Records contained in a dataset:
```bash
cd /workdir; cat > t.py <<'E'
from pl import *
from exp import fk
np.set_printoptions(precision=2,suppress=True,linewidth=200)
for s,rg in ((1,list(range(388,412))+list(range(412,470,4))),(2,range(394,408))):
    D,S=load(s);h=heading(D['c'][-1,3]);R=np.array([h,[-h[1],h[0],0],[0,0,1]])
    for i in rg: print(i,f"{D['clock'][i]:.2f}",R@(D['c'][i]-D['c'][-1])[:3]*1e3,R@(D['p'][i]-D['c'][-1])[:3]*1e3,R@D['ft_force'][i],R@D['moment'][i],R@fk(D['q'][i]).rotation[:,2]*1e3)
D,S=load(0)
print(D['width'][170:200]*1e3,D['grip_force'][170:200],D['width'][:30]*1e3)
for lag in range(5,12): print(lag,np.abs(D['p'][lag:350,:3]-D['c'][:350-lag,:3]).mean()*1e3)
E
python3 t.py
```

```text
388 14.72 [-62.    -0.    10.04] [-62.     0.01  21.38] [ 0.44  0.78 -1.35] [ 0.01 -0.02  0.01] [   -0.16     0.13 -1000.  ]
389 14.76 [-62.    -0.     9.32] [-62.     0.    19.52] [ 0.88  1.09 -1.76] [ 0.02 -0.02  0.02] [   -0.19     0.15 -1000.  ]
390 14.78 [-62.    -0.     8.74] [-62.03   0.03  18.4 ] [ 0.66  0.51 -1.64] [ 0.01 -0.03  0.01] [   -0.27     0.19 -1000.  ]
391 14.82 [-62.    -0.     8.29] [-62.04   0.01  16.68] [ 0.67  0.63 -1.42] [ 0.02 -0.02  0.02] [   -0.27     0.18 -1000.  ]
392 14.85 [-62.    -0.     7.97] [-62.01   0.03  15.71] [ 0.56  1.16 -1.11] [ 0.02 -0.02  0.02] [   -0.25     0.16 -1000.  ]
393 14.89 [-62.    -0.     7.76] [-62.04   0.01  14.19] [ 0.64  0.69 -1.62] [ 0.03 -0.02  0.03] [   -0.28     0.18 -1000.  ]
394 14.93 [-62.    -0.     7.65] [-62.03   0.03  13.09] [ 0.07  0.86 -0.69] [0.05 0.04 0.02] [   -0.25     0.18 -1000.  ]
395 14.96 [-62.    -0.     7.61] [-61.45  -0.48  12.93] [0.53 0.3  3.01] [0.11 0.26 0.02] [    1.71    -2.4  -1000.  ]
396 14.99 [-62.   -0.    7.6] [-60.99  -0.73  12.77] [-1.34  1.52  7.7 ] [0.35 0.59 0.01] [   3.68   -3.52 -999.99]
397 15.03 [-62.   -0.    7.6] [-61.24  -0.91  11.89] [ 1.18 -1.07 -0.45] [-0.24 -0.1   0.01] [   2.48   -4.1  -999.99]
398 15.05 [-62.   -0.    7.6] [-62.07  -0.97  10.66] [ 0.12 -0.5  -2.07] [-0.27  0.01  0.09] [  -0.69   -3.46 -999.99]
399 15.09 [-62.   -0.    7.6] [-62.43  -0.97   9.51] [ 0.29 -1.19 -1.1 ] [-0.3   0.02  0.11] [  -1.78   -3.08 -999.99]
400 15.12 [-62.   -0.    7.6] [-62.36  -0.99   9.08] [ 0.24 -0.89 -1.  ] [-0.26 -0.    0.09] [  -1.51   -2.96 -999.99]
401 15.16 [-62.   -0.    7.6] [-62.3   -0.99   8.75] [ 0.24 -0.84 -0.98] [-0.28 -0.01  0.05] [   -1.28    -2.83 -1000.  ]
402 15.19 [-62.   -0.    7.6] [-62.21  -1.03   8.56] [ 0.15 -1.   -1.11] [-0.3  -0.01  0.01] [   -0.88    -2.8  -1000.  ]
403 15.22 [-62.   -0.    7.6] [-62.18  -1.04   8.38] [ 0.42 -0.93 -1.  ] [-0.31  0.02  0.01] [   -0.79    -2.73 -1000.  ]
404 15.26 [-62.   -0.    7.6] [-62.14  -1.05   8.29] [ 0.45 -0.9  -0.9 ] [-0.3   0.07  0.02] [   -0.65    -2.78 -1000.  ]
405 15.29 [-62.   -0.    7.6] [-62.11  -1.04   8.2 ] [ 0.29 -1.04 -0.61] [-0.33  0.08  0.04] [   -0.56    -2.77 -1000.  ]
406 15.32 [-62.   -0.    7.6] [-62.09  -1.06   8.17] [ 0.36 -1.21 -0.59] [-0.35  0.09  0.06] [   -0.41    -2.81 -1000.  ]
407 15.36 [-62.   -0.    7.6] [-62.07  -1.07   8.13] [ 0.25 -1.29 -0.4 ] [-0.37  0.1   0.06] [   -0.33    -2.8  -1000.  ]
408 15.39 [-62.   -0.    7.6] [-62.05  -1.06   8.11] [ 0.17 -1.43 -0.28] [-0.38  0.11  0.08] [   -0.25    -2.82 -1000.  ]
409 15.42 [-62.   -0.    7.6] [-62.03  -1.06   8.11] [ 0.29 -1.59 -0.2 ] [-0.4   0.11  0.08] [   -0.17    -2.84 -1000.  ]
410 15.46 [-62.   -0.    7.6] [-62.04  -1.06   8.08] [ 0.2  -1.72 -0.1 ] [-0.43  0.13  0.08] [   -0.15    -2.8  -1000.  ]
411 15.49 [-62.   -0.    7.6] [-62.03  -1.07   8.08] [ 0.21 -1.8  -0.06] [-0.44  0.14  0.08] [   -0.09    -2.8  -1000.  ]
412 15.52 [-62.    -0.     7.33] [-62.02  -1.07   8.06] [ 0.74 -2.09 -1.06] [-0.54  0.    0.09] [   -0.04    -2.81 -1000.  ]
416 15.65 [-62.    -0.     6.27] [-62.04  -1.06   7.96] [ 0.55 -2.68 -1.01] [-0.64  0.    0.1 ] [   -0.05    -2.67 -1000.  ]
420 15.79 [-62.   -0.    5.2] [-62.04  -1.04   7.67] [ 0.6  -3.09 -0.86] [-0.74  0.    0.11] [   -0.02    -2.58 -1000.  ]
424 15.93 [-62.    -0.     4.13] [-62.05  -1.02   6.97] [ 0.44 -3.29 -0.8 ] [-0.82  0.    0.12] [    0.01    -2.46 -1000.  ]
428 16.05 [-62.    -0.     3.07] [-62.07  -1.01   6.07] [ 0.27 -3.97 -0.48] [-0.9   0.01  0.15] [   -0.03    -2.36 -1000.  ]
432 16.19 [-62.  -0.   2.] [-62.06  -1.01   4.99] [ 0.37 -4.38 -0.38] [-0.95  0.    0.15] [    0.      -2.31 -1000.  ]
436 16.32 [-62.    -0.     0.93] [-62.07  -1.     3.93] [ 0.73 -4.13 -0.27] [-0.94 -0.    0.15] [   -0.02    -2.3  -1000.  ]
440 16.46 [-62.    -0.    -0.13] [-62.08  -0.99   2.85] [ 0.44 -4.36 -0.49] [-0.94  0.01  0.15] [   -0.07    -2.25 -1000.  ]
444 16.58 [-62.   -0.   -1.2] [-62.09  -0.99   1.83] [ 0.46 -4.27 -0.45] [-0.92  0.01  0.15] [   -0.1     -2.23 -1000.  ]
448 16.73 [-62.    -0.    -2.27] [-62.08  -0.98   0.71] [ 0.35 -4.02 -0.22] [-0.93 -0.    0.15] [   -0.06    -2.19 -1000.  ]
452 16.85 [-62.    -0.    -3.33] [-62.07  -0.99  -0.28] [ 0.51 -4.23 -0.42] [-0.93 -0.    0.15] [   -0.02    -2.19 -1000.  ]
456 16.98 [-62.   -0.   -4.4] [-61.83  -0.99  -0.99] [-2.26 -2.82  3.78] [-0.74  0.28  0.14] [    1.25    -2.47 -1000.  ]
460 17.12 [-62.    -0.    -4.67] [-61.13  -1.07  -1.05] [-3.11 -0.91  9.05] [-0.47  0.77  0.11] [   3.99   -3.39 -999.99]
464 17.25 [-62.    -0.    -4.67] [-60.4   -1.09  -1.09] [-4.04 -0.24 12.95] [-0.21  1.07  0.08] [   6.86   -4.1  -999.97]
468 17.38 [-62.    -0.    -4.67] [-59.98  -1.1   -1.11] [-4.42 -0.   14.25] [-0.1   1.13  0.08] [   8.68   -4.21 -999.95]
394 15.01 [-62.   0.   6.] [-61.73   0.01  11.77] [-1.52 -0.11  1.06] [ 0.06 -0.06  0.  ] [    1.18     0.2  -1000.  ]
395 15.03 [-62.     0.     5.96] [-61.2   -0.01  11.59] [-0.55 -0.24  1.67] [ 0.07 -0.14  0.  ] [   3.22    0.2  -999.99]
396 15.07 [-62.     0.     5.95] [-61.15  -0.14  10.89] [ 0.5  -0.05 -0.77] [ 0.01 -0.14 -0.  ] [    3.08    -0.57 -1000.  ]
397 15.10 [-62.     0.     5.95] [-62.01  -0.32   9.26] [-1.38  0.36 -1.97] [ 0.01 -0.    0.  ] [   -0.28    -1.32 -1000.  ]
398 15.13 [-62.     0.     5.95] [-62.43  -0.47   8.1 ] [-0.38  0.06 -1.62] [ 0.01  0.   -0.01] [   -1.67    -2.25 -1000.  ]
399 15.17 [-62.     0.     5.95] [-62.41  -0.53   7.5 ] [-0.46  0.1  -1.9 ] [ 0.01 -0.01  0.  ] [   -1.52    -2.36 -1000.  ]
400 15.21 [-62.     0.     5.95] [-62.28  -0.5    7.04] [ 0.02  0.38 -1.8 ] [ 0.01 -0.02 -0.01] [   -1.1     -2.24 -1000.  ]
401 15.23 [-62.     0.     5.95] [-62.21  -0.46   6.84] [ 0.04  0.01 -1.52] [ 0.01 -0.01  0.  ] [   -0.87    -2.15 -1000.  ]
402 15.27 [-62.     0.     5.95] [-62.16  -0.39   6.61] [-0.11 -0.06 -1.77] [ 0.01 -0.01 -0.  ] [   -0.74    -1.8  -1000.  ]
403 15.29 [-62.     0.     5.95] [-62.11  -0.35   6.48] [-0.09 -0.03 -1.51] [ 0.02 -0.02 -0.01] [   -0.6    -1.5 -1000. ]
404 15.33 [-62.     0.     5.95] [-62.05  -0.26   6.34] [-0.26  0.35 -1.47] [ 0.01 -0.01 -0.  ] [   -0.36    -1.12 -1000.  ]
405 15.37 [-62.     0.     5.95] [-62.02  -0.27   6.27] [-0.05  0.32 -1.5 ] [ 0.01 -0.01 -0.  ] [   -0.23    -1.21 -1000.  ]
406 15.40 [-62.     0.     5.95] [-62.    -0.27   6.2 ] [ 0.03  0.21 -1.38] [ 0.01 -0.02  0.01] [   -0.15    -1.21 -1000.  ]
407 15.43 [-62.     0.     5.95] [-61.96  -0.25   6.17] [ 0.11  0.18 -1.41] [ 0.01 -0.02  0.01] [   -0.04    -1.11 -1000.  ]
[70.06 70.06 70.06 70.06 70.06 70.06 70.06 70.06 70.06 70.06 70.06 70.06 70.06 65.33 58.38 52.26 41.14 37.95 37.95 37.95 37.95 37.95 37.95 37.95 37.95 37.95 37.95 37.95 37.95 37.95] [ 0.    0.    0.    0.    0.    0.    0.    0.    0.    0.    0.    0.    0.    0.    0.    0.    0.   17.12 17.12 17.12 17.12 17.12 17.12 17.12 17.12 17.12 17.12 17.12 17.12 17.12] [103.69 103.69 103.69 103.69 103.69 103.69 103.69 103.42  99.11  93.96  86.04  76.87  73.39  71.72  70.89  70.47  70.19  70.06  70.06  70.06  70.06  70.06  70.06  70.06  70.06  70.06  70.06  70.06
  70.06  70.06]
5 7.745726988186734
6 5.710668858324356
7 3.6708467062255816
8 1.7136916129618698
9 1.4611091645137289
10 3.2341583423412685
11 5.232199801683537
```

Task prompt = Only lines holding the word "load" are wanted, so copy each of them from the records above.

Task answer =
    D,S=load(s);h=heading(D['c'][-1,3]);R=np.array([h,[-h[1],h[0],0],[0,0,1]])
D,S=load(0)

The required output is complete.